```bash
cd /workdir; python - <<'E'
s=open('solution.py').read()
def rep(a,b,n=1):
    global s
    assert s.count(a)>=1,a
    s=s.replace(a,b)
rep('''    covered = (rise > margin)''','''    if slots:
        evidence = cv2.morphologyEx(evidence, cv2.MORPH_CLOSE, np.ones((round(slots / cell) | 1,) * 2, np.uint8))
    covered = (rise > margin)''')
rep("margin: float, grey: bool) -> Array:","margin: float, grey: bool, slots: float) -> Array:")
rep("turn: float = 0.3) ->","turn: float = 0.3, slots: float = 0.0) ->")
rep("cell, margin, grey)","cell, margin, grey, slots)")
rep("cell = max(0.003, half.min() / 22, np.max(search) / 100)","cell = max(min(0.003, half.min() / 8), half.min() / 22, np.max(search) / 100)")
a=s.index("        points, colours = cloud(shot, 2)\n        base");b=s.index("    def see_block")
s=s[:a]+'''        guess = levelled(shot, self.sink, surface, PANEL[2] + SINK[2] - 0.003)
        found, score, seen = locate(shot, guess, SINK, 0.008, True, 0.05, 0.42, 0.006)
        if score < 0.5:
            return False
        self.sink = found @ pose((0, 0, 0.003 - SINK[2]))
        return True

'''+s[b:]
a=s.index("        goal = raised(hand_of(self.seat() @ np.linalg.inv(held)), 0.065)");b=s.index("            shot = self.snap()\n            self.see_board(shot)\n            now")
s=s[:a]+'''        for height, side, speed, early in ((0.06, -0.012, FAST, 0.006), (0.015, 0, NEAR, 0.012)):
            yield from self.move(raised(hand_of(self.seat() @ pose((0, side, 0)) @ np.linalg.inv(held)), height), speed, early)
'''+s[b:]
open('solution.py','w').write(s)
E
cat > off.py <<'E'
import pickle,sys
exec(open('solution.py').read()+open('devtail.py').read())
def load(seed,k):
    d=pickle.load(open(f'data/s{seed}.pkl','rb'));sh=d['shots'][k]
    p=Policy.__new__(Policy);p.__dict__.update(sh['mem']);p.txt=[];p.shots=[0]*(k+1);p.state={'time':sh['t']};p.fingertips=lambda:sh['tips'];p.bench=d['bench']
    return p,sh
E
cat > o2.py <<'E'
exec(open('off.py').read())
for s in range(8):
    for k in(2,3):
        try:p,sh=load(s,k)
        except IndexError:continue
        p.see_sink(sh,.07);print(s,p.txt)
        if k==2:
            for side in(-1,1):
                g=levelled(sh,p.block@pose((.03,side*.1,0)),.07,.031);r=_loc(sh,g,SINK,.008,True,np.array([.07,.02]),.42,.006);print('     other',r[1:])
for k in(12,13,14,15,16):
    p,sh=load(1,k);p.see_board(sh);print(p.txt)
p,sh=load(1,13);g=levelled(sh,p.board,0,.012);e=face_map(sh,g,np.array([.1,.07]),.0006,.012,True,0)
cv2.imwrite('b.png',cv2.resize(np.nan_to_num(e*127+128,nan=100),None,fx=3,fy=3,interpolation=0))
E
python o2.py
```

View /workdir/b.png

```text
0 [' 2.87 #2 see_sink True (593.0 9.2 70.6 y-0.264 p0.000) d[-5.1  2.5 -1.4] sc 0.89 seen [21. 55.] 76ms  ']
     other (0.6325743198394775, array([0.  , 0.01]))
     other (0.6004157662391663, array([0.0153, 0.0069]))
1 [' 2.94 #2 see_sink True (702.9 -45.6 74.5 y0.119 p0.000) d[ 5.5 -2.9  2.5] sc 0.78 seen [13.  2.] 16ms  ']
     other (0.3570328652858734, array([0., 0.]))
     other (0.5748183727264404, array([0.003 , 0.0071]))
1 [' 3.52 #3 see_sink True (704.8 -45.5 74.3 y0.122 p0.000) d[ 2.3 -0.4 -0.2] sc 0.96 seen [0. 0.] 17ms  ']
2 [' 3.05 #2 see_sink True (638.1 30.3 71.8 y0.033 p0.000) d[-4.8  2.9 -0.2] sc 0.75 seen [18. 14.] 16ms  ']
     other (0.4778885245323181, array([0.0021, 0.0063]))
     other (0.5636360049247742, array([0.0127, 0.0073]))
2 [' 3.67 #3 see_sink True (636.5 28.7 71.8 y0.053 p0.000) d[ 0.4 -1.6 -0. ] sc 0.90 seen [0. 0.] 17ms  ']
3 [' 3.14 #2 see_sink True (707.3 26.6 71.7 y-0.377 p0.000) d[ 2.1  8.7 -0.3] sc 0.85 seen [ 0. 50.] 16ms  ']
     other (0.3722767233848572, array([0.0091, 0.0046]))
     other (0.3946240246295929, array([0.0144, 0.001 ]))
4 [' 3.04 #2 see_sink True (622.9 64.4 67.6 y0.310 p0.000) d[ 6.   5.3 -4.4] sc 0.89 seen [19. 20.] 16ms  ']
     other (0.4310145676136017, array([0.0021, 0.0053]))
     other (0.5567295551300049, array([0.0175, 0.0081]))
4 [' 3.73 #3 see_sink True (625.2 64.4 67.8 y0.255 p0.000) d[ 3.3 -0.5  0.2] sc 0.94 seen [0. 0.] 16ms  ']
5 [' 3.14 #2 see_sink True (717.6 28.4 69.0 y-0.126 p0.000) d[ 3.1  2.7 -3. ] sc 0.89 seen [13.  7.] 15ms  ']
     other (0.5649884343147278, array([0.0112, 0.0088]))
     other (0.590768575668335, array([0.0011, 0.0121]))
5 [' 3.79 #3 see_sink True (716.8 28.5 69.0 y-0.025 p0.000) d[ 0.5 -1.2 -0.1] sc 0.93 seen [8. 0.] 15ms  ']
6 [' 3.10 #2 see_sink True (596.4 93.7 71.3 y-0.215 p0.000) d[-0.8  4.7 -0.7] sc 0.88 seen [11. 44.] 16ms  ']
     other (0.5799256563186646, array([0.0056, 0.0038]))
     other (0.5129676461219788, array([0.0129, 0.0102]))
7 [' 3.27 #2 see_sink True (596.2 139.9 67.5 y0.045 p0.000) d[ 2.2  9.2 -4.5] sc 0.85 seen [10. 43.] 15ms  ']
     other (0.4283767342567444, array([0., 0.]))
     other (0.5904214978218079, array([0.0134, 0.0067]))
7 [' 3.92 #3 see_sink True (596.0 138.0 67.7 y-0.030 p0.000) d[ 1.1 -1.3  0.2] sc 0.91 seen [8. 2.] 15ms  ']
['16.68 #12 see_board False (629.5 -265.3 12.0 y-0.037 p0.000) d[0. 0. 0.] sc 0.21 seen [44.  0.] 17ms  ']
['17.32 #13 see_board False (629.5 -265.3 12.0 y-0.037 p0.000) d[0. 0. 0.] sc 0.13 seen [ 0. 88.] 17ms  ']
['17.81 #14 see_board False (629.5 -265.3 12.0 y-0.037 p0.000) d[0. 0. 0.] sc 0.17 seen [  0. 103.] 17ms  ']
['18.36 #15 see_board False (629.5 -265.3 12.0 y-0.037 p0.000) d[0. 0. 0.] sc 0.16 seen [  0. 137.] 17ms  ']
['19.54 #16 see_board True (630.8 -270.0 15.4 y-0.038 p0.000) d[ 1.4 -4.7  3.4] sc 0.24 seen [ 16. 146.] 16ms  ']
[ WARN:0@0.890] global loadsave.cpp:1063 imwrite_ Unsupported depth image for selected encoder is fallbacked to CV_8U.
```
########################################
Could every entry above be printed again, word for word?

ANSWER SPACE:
```bash
cd /workdir; python - <<'E'
s=open('solution.py').read()
def rep(a,b,n=1):
    global s
    assert s.count(a)>=1,a
    s=s.replace(a,b)
rep('''    covered = (rise > margin)''','''    if slots:
        evidence = cv2.morphologyEx(evidence, cv2.MORPH_CLOSE, np.ones((round(slots / cell) | 1,) * 2, np.uint8))
    covered = (rise > margin)''')
rep("margin: float, grey: bool) -> Array:","margin: float, grey: bool, slots: float) -> Array:")
rep("turn: float = 0.3) ->","turn: float = 0.3, slots: float = 0.0) ->")
rep("cell, margin, grey)","cell, margin, grey, slots)")
rep("cell = max(0.003, half.min() / 22, np.max(search) / 100)","cell = max(min(0.003, half.min() / 8), half.min() / 22, np.max(search) / 100)")
a=s.index("        points, colours = cloud(shot, 2)\n        base");b=s.index("    def see_block")
s=s[:a]+'''        guess = levelled(shot, self.sink, surface, PANEL[2] + SINK[2] - 0.003)
        found, score, seen = locate(shot, guess, SINK, 0.008, True, 0.05, 0.42, 0.006)
        if score < 0.5:
            return False
        self.sink = found @ pose((0, 0, 0.003 - SINK[2]))
        return True

'''+s[b:]
a=s.index("        goal = raised(hand_of(self.seat() @ np.linalg.inv(held)), 0.065)");b=s.index("            shot = self.snap()\n            self.see_board(shot)\n            now")
s=s[:a]+'''        for height, side, speed, early in ((0.06, -0.012, FAST, 0.006), (0.015, 0, NEAR, 0.012)):
            yield from self.move(raised(hand_of(self.seat() @ pose((0, side, 0)) @ np.linalg.inv(held)), height), speed, early)
'''+s[b:]
open('solution.py','w').write(s)
E
cat > off.py <<'E'
import pickle,sys
exec(open('solution.py').read()+open('devtail.py').read())
def load(seed,k):
    d=pickle.load(open(f'data/s{seed}.pkl','rb'));sh=d['shots'][k]
    p=Policy.__new__(Policy);p.__dict__.update(sh['mem']);p.txt=[];p.shots=[0]*(k+1);p.state={'time':sh['t']};p.fingertips=lambda:sh['tips'];p.bench=d['bench']
    return p,sh
E
cat > o2.py <<'E'
exec(open('off.py').read())
for s in range(8):
    for k in(2,3):
        try:p,sh=load(s,k)
        except IndexError:continue
        p.see_sink(sh,.07);print(s,p.txt)
        if k==2:
            for side in(-1,1):
                g=levelled(sh,p.block@pose((.03,side*.1,0)),.07,.031);r=_loc(sh,g,SINK,.008,True,np.array([.07,.02]),.42,.006);print('     other',r[1:])
for k in(12,13,14,15,16):
    p,sh=load(1,k);p.see_board(sh);print(p.txt)
p,sh=load(1,13);g=levelled(sh,p.board,0,.012);e=face_map(sh,g,np.array([.1,.07]),.0006,.012,True,0)
cv2.imwrite('b.png',cv2.resize(np.nan_to_num(e*127+128,nan=100),None,fx=3,fy=3,interpolation=0))
E
python o2.py
```

View /workdir/b.png

```text
0 [' 2.87 #2 see_sink True (593.0 9.2 70.6 y-0.264 p0.000) d[-5.1  2.5 -1.4] sc 0.89 seen [21. 55.] 76ms  ']
     other (0.6325743198394775, array([0.  , 0.01]))
     other (0.6004157662391663, array([0.0153, 0.0069]))
1 [' 2.94 #2 see_sink True (702.9 -45.6 74.5 y0.119 p0.000) d[ 5.5 -2.9  2.5] sc 0.78 seen [13.  2.] 16ms  ']
     other (0.3570328652858734, array([0., 0.]))
     other (0.5748183727264404, array([0.003 , 0.0071]))
1 [' 3.52 #3 see_sink True (704.8 -45.5 74.3 y0.122 p0.000) d[ 2.3 -0.4 -0.2] sc 0.96 seen [0. 0.] 17ms  ']
2 [' 3.05 #2 see_sink True (638.1 30.3 71.8 y0.033 p0.000) d[-4.8  2.9 -0.2] sc 0.75 seen [18. 14.] 16ms  ']
     other (0.4778885245323181, array([0.0021, 0.0063]))
     other (0.5636360049247742, array([0.0127, 0.0073]))
2 [' 3.67 #3 see_sink True (636.5 28.7 71.8 y0.053 p0.000) d[ 0.4 -1.6 -0. ] sc 0.90 seen [0. 0.] 17ms  ']
3 [' 3.14 #2 see_sink True (707.3 26.6 71.7 y-0.377 p0.000) d[ 2.1  8.7 -0.3] sc 0.85 seen [ 0. 50.] 16ms  ']
     other (0.3722767233848572, array([0.0091, 0.0046]))
     other (0.3946240246295929, array([0.0144, 0.001 ]))
4 [' 3.04 #2 see_sink True (622.9 64.4 67.6 y0.310 p0.000) d[ 6.   5.3 -4.4] sc 0.89 seen [19. 20.] 16ms  ']
     other (0.4310145676136017, array([0.0021, 0.0053]))
     other (0.5567295551300049, array([0.0175, 0.0081]))
4 [' 3.73 #3 see_sink True (625.2 64.4 67.8 y0.255 p0.000) d[ 3.3 -0.5  0.2] sc 0.94 seen [0. 0.] 16ms  ']
5 [' 3.14 #2 see_sink True (717.6 28.4 69.0 y-0.126 p0.000) d[ 3.1  2.7 -3. ] sc 0.89 seen [13.  7.] 15ms  ']
     other (0.5649884343147278, array([0.0112, 0.0088]))
     other (0.590768575668335, array([0.0011, 0.0121]))
5 [' 3.79 #3 see_sink True (716.8 28.5 69.0 y-0.025 p0.000) d[ 0.5 -1.2 -0.1] sc 0.93 seen [8. 0.] 15ms  ']
6 [' 3.10 #2 see_sink True (596.4 93.7 71.3 y-0.215 p0.000) d[-0.8  4.7 -0.7] sc 0.88 seen [11. 44.] 16ms  ']
     other (0.5799256563186646, array([0.0056, 0.0038]))
     other (0.5129676461219788, array([0.0129, 0.0102]))
7 [' 3.27 #2 see_sink True (596.2 139.9 67.5 y0.045 p0.000) d[ 2.2  9.2 -4.5] sc 0.85 seen [10. 43.] 15ms  ']
     other (0.4283767342567444, array([0., 0.]))
     other (0.5904214978218079, array([0.0134, 0.0067]))
7 [' 3.92 #3 see_sink True (596.0 138.0 67.7 y-0.030 p0.000) d[ 1.1 -1.3  0.2] sc 0.91 seen [8. 2.] 15ms  ']
['16.68 #12 see_board False (629.5 -265.3 12.0 y-0.037 p0.000) d[0. 0. 0.] sc 0.21 seen [44.  0.] 17ms  ']
['17.32 #13 see_board False (629.5 -265.3 12.0 y-0.037 p0.000) d[0. 0. 0.] sc 0.13 seen [ 0. 88.] 17ms  ']
['17.81 #14 see_board False (629.5 -265.3 12.0 y-0.037 p0.000) d[0. 0. 0.] sc 0.17 seen [  0. 103.] 17ms  ']
['18.36 #15 see_board False (629.5 -265.3 12.0 y-0.037 p0.000) d[0. 0. 0.] sc 0.16 seen [  0. 137.] 17ms  ']
['19.54 #16 see_board True (630.8 -270.0 15.4 y-0.038 p0.000) d[ 1.4 -4.7  3.4] sc 0.24 seen [ 16. 146.] 16ms  ']
[ WARN:0@0.890] global loadsave.cpp:1063 imwrite_ Unsupported depth image for selected encoder is fallbacked to CV_8U.
```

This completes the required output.